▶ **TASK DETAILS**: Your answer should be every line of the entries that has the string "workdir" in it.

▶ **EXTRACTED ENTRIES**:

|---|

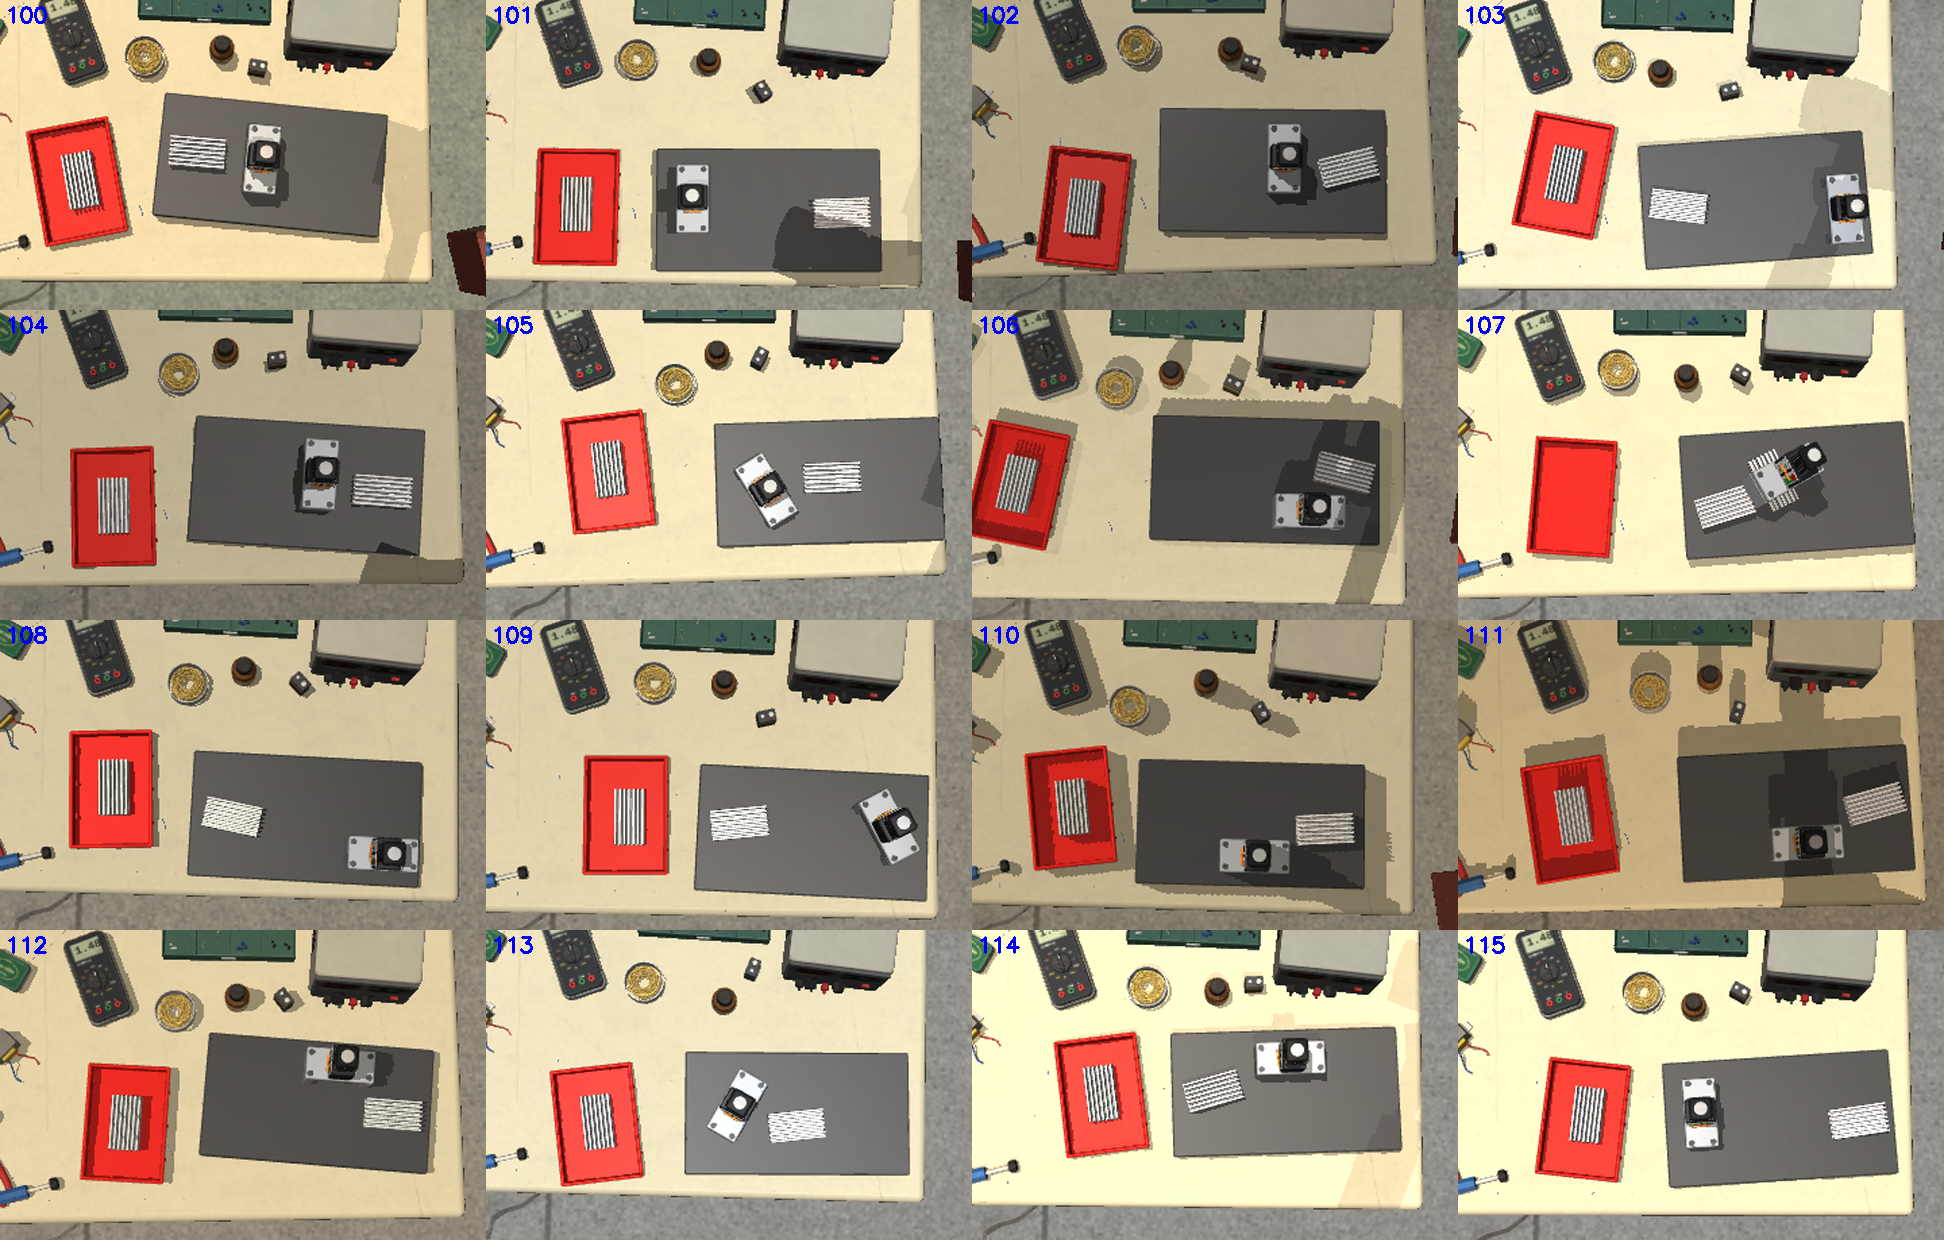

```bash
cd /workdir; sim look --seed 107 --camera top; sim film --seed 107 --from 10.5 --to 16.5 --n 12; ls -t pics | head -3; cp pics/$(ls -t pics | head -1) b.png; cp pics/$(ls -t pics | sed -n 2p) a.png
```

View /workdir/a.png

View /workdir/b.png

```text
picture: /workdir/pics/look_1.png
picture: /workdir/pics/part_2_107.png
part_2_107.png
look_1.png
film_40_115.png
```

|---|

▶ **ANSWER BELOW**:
cd /workdir; sim look --seed 107 --camera top; sim film --seed 107 --from 10.5 --to 16.5 --n 12; ls -t pics | head -3; cp pics/$(ls -t pics | head -1) b.png; cp pics/$(ls -t pics | sed -n 2p) a.png
View /workdir/a.png
View /workdir/b.png
picture: /workdir/pics/look_1.png
picture: /workdir/pics/part_2_107.png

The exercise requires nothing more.